Hungarian animator (born 1952)

Gábor Csupó (/ˌɡɑːbɔːr ˈtʃuːpoʊ/ GAH-bor-_-CHOO-poh, /hu/; born September 29, 1952) is a Hungarian animator, writer, director, producer, and graphic designer. He is co-founder of the animation studio Klasky Csupo, which produced the first three seasons of The Simpsons, as well as episodes of Rugrats, The Wild Thornberrys, Duckman, Stressed Eric, Rocket Power, As Told by Ginger, and Aaahh!!! Real Monsters.

==Early life==
Csupó was born on September 29, 1952, to Jewish parents in Budapest, Hungary.

==Career==
After four years at the Pannónia Filmstúdió animation studios, Csupó defected to the West in 1975, traveling along with several others, including musician Leslie Mándoki, through a railway tunnel connecting Yugoslavia and Austria. While working in Stockholm, Sweden he met Arlene Klasky, an American-born animator. The two subsequently started their own company, Klasky Csupo, which produced many popular animated television shows.

Before starting Klasky Csupo he emigrated to the United States in the late 1970s and began working as an animator for Hanna-Barbera on a few shows such as Casper and the Angels, Scooby and Scrappy-Doo, and The World's Greatest SuperFriends.

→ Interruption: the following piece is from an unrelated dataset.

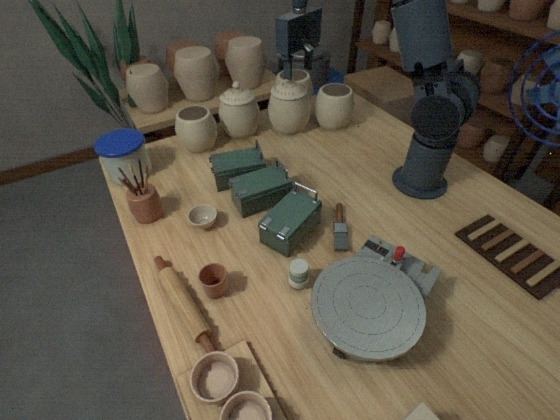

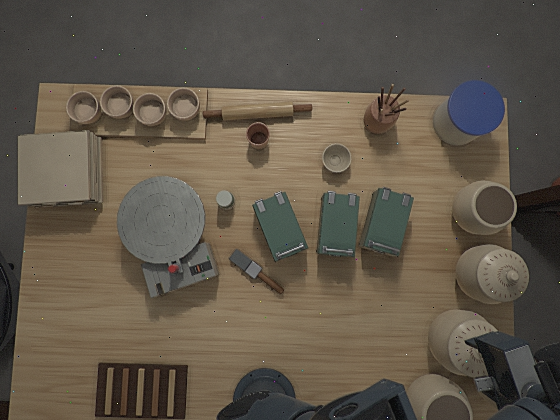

Klasky Csupo animated the short cartoons about the Simpson family which appeared on The Tracey Ullman Show (1987–1989) and continued this role on the half-hour adaptation of the characters, entitled The Simpsons, for its first three seasons (1989–1992). Csupó was credited as "animation executive producer" and "supervising animation director". Klasky Csupo animator and colorist Gyorgyi Peluce conceived the idea of the Simpsons characters having yellow skin, and Marge Simpson having blue hair, opting for something which "didn't look like anything that had come before." Csupó liked the idea, although many of the show's producers at production company Gracie Films disapproved. He noted "everybody kept saying, 'You can't have people with yellow skin', and I said, 'Why not? Csupó persuaded the producers and the show's creator Matt Groening to approve of the colors. Groening liked the idea, feeling that attempts to re-create human skintone on cartoons always appeared "freakish". Groening said of Csupó and Klasky, "What I love about them is their stuff looks like no one else." The character design of The Simpsons character Dr. Nick Riviera is based somewhat on Csupó. The show's animators mistakenly believed the character's voice actor, Hank Azaria, was impersonating Csupó, but Azaria said the voice was actually a "bad" imitation of Ricky Ricardo from I Love Lucy.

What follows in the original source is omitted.